L’Agence nationale d’administration et de contrôle des aliments et médicaments (NAFDAC) a annoncé que la production et la vente de boissons alcoolisées en sachets et en bouteilles de moins de 200 millilitres seront interdites d’ici décembre 2025.
Le directeur général de la NAFDAC, Mojisola Adeyeye, l’a révélé mardi lors d’un point de presse à Abuja, expliquant que la décision faisait partie des mesures visant à freiner l’abus croissant de boissons alcoolisées bon marché chez les jeunes et les chauffeurs commerciaux.

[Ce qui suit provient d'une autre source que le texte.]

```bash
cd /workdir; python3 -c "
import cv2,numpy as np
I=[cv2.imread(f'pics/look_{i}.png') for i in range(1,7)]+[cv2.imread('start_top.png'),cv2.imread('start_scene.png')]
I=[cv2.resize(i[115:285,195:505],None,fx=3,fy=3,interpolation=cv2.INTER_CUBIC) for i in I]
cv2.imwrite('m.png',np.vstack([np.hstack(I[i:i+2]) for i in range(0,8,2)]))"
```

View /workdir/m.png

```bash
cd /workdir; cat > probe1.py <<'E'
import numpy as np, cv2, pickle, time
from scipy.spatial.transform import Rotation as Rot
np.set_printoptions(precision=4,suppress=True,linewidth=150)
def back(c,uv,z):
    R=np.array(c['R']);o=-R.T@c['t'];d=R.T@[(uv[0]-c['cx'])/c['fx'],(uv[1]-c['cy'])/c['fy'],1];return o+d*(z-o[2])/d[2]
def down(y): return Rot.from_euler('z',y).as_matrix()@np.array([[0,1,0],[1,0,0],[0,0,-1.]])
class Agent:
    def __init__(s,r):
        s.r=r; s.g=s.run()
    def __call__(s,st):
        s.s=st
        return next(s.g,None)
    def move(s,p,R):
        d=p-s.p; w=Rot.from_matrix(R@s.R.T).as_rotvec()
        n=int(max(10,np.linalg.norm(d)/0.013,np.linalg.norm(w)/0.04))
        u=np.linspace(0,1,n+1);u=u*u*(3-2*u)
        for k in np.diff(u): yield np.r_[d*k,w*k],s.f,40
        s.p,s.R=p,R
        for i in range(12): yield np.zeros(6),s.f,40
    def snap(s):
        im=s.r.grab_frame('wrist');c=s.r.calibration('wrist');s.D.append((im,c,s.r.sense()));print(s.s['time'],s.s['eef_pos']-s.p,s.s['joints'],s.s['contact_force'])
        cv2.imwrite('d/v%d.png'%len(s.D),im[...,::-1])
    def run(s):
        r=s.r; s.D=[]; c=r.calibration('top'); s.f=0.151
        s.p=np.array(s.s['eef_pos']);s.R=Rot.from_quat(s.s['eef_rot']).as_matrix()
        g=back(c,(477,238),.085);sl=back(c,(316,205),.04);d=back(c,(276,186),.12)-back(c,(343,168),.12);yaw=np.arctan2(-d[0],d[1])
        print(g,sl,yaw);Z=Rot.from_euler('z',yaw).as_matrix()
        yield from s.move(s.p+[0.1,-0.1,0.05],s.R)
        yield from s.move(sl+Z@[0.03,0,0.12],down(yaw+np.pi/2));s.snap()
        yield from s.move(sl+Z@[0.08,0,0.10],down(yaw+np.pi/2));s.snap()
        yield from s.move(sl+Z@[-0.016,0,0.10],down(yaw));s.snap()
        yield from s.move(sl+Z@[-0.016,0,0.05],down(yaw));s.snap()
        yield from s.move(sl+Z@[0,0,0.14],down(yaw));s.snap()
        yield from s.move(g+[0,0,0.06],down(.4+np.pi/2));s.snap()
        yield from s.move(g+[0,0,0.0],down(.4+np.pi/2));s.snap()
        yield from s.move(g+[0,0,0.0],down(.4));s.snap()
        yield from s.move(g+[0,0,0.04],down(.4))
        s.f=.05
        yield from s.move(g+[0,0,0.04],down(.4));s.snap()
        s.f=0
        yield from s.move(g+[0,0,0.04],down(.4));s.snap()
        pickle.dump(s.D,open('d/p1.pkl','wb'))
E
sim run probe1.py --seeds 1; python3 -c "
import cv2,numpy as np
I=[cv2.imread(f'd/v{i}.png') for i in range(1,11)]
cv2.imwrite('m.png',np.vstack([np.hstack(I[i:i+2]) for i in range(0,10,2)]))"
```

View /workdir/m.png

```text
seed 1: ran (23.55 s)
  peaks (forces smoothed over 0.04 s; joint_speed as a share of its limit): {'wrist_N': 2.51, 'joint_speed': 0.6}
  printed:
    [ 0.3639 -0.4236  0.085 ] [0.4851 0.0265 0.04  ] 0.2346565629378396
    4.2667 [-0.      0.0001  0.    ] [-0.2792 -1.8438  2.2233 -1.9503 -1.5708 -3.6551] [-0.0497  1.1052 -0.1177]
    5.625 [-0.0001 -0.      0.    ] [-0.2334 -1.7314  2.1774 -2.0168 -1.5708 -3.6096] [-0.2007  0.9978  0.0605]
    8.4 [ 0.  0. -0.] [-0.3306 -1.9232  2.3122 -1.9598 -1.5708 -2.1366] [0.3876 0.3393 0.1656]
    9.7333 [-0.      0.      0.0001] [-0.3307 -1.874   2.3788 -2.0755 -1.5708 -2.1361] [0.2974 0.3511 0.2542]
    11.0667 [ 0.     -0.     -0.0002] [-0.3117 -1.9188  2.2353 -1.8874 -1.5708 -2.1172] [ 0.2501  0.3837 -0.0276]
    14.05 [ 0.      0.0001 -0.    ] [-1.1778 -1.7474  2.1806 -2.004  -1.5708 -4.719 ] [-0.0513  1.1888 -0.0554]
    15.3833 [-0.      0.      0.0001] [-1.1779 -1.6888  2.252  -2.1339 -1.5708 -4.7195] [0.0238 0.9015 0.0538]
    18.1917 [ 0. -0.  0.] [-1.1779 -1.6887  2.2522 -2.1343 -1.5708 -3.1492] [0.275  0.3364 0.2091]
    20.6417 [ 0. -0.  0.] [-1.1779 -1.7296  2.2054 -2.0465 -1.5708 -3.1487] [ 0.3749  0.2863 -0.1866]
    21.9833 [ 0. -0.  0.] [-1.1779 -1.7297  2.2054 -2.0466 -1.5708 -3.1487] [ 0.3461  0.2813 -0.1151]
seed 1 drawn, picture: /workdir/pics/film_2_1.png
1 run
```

« La prolifération de boissons à forte teneur en alcool en sachets et en petits contenants a rendu ces produits facilement accessibles, abordables et dissimulables, conduisant à un abus et à une dépendance généralisés parmi les mineurs et les conducteurs commerciaux. Cette menace pour la santé publique a été liée à l’augmentation des incidences de violence domestique, d’accidents de la route, d’abandon scolaire et de vices sociaux dans les communautés », a déclaré Adeyeye.
Cette annonce faisait suite à une directive du Sénat obligeant la NAFDAC à appliquer pleinement l’interdiction d’ici décembre 2025, les législateurs insistant sur le fait qu’aucune prolongation supplémentaire ne serait autorisée.
La résolution fait suite à une motion du sénateur Asuquo Ekpenyong (Cross River-Sud), qui s’est dit préoccupé par les reports répétés de l’interdiction malgré l’escalade des risques sociaux et sanitaires. Il a rappelé aux législateurs que l’agence avait initialement fixé la date limite à 2023 avant de la prolonger à 2024, puis à 2025, une tendance qui, selon lui, encourageait les fabricants à poursuivre leurs pressions pendant plus de temps.
Ekpenyong a averti que tout retard supplémentaire équivaudrait à une trahison de la confiance du public et nuirait à l’engagement du Nigeria envers les normes internationales de santé et de sécurité.
Adeyeye a expliqué que la directive découlait de l’inquiétude du Sénat concernant la disponibilité facile de boissons alcoolisées à bas prix, qui ont contribué aux défis sociaux et sanitaires. Elle a rappelé que la NAFDAC avait précédemment conclu un protocole d’accord avec les parties prenantes pour mettre en œuvre un retrait progressif des produits, mais a souligné que la dernière résolution du Sénat était définitive et non négociable.
Elle a exhorté les fabricants, les distributeurs et les détaillants à se mettre pleinement en conformité avant la date d’entrée en vigueur, notant que la décision était fondée sur des preuves scientifiques et des priorités de santé publique.
« Cette interdiction n’est pas punitive ; elle est protectrice. Elle vise à sauvegarder la santé et l’avenir de nos enfants et de nos jeunes. Nous ne pouvons pas continuer à sacrifier le bien-être des Nigérians pour des gains économiques à court terme. La santé d’une nation est sa véritable richesse », a ajouté Adeyeye.